A Dec. 7 vigil was held in Shelburne to draw attention to the issue of violence against women.
A Dec. 7 vigil was held in Shelburne to draw attention to the issue of violence against women.

 

SHELBURNE VIGIL

 

A Dec. 7 vigil was held in Shelburne, aimed at giving a voice to all women who have been silenced by domestic violence and other types of violence.

The timing of the vigil, said organizers, was poignant – coinciding around the time that vigils were held throughout the country on Dec. 6 to commemorate the 14 women killed at École Polytechnique in Montreal in 1989. And it came at a time when much attention is being focused on sexual harassment and sexual abuse with many who have been victimized taking a stand and speaking out.
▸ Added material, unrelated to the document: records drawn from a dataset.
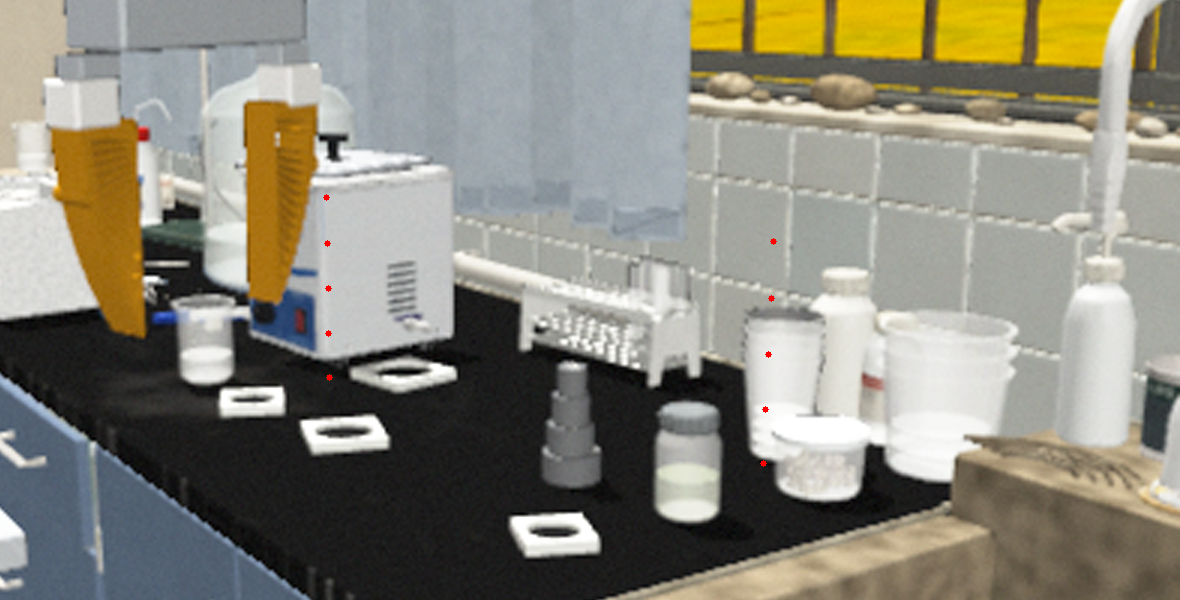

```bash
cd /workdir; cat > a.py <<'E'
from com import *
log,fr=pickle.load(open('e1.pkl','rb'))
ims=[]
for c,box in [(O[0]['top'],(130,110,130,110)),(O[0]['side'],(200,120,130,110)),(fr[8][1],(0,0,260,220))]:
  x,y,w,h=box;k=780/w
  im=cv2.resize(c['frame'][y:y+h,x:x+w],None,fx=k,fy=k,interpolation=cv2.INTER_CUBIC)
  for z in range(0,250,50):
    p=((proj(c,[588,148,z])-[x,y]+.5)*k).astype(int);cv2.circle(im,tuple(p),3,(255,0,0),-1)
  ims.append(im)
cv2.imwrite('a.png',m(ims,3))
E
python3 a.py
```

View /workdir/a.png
This vigil aimed to bring hope and healing, and to call for an end to all forms of violence against women and girls.

 

A Dec. 7 vigil was held in Shelburne to draw attention to the issue of violence against women.
A Dec. 7 vigil was held in Shelburne to draw attention to the issue of violence against women.

 

The Mother’s Union, Parish of Christ Church in Shelburne, which is sponsoring the event. The vigil also included Silent Witness Nova Scotia. The Society for Silent Witness Nova Scotia is a group of organizations and individuals who work together to give back the voices to those who have lost their lives to domestic violence. The society’s website notes that between 1990 and 2016, there were 51 women in Nova Scotia who lost their lives to violence at the hands of their intimate partners. The society has life-size red silhouettes representing the women whose lives were ended.

 

On average a woman dies every six days in Canada from domestic violence at the hands of someone they know.